Understanding the Demand for Rail Travel in UK

Class 395 "Javelin" high-speed train operated by Southeastern, at Ebbsfleet International

Class 395 "Javelin" high-speed train operated by Southeastern, at Ebbsfleet International

Photo by Sunil060902, CC BY-SA 3.0

Because predicted rail growth — based on ticket sales data — has not compared well to the observed increase in rail demand, the UK Department for Transport sought recommendations on how the current forecasting framework can be extended to incorporate external factors. An analysis of the National Travel Survey allowed researchers to quantify the impact of external socio-economic factors on rail demand.

Background

Over recent years, predicted rail growth has not compared well to the observed increase in rail demand. In the UK, the demand for rail travel is usually forecast using models based on ticket sales data to obtain the influence of service factors, such as rail fares, as well as exogenous factors, such as income growth.

Goals

The aim of the study was to better understand how factors external to the rail industry, like age, gender, employment patterns and car ownership, influence the demand for rail travel and to provide recommendations on how the current forecasting framework can be extended to incorporate these factors.

Methodology

The modelling approach used in the study combines the strengths of two data sources describing rail demand:

  1. disaggregate information on travel and travellers from the UK National Travel Survey (NTS) to quantify the impact of external socio-economic factors on rail demand, and
  2. aggregate time series ticket data to quantify the impact of income, rail service and the service levels of competing modes on rail demand.
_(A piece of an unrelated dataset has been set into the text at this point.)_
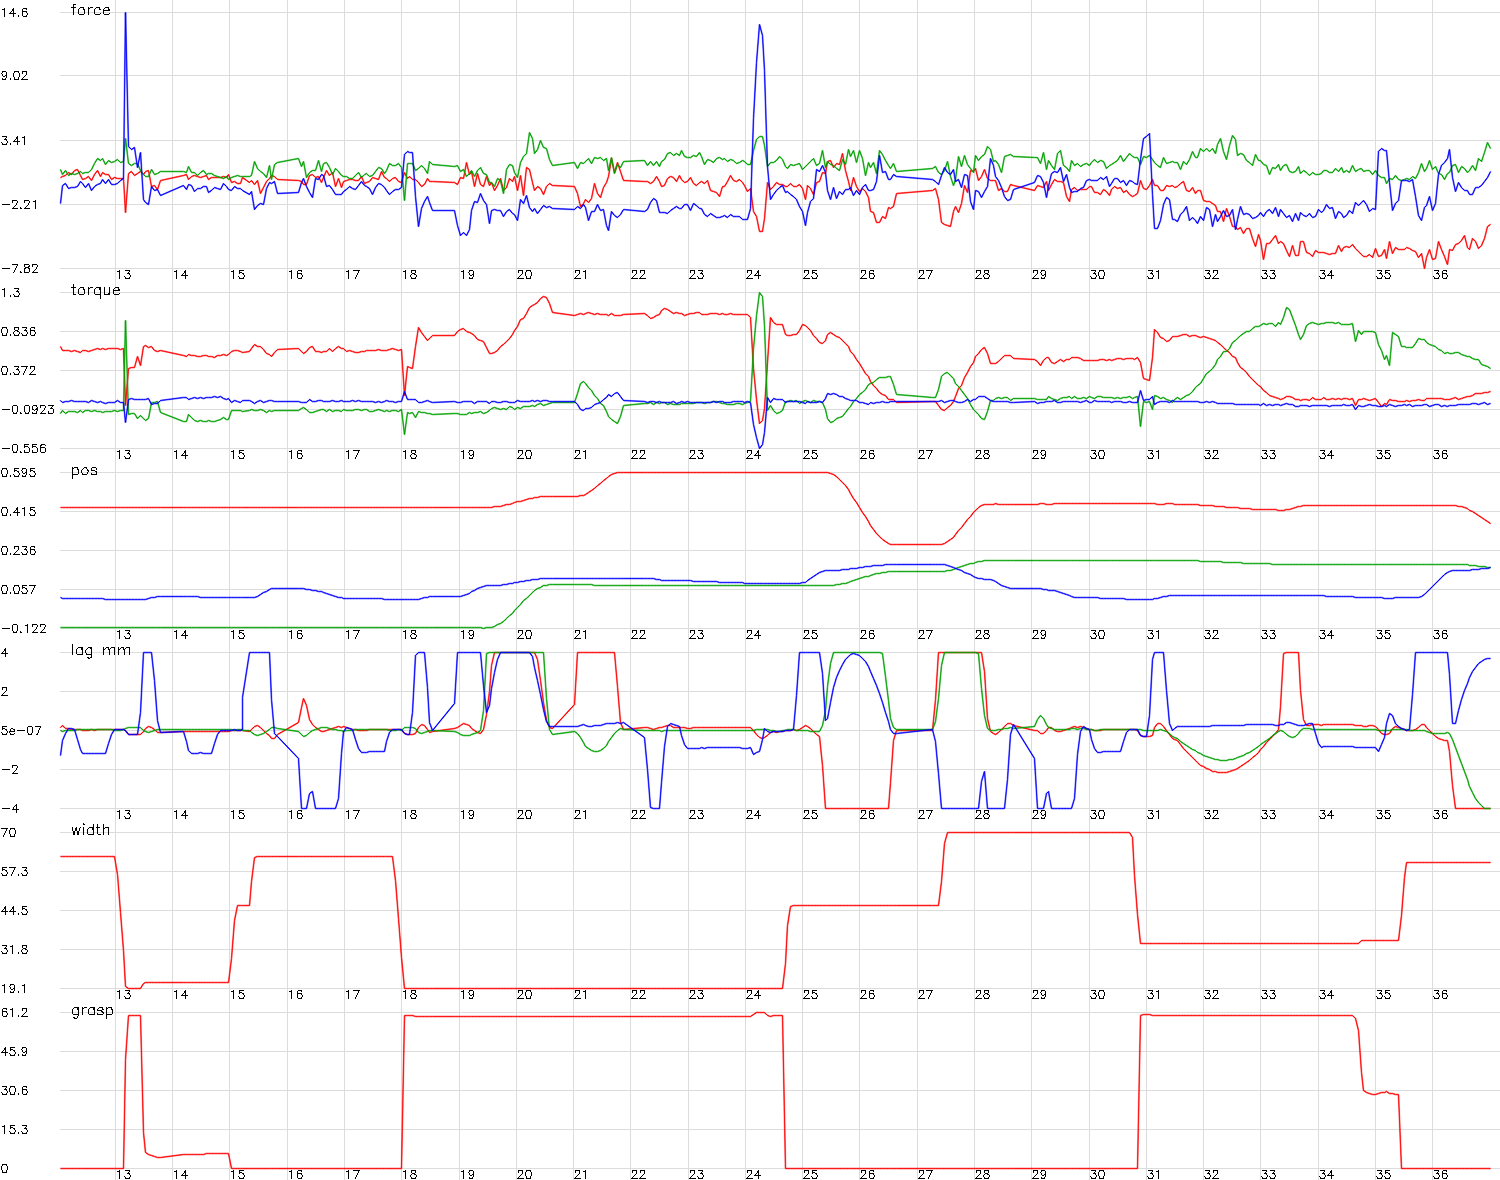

RAND Europe’s work focussed on the analysis of the NTS data, which allows exploration of external factors like age, gender, employment type and car ownership on rail demand (as well as obtaining an independent set of income elasticities). To quantify the impact of external socio-economic factors on rail demand discrete choice models of rail trip making from (disaggregate) NTS data were developed. The models are structured to understand two issues related to rail demand: who travels by rail and how many trips rail users make.

Findings

  • Personal income is a strong determinant for the choice of using rail as a mode of travel. Across all journey purposes and geographies we observe that increasing income leads to an increase in the propensity to travel by rail, although increasing income levels do not seem to have such a large impact on the propensity to make multiple trips.
  • People with full driving licences are less likely to use rail for commuting journeys and other trips. Furthermore, as the number of cars in the household increases the propensity to travel by rail decreases. People who have a car freely available in the household are less likely to make rail trips.
  • The presence of a company car affects the propensity for rail travel differently for commuting and business travel. Commuters with company cars are less likely to make rail trips whereas business travellers with company cars are more likely to make rail trips (perhaps the presence of a company car is a proxy for job type). Overall, the trip rates for rail travel for business purposes are very similar for people with and without company cars in the household.
  • When commuting, full-time workers are most likely to make rail trips, followed by part-time workers, followed by those who are self-employed. Full-time workers are also more likely to make multiple rail commute trips.
  • For travel for other purposes, self-employed workers and temporarily sick people, disabled people and people looking after family are less likely to make rail trips relative to full time workers. In comparison, students, the retired, the unemployed and part-time workers are more likely to make rail trips for other purposes. Full-time workers are less likely to make multiple rail trips for other purposes.
  • Across all purposes, people working in managerial, professional or administrative occupations are more likely to travel by rail compared to those with other occupations.
  • In terms of employment type, those who work in the finance sector (for commuting and other travel) and real estate (for business travel) are more likely to travel by rail, whereas those who are involved in manufacturing, wholesale business, construction and health/social care sectors are less likely to travel by rail Moreover, for commuting, those who work in the financial sector are more likely to make multiple rail trips in the week for commuting purposes. Therefore, as the structure of the economy changes, we would expect changes in rail demand.
  • In general, older people and those under 16 years of age are less likely to travel by rail, whereas those who are employed and are under 25 years of age are more likely to make multiple rail commuting trips.

We observed a significant time-trend effects across most purposes and geographies, indicating an increased likelihood of travelling by rail over time that is not explained by socio-economic and network service terms. Some may hypothesise that this is a result of the digital revolution, which may have reduced the disutility of rail travel time both in absolute and relative to other modes

The changes in the employment mix of cities had been hypothesised to explain (some of) the strong growth in rail into Britain’s core cities; the NTS analysis has allowed us to quantify its effect so that it can be included both in our aggregate econometric models and in future forecasts.

Successful application of the improved models for forecasting purposes requires the collation of socio-economic and demographic forecast data at an appropriately granular level in order to capitalise on the framework developed in this study.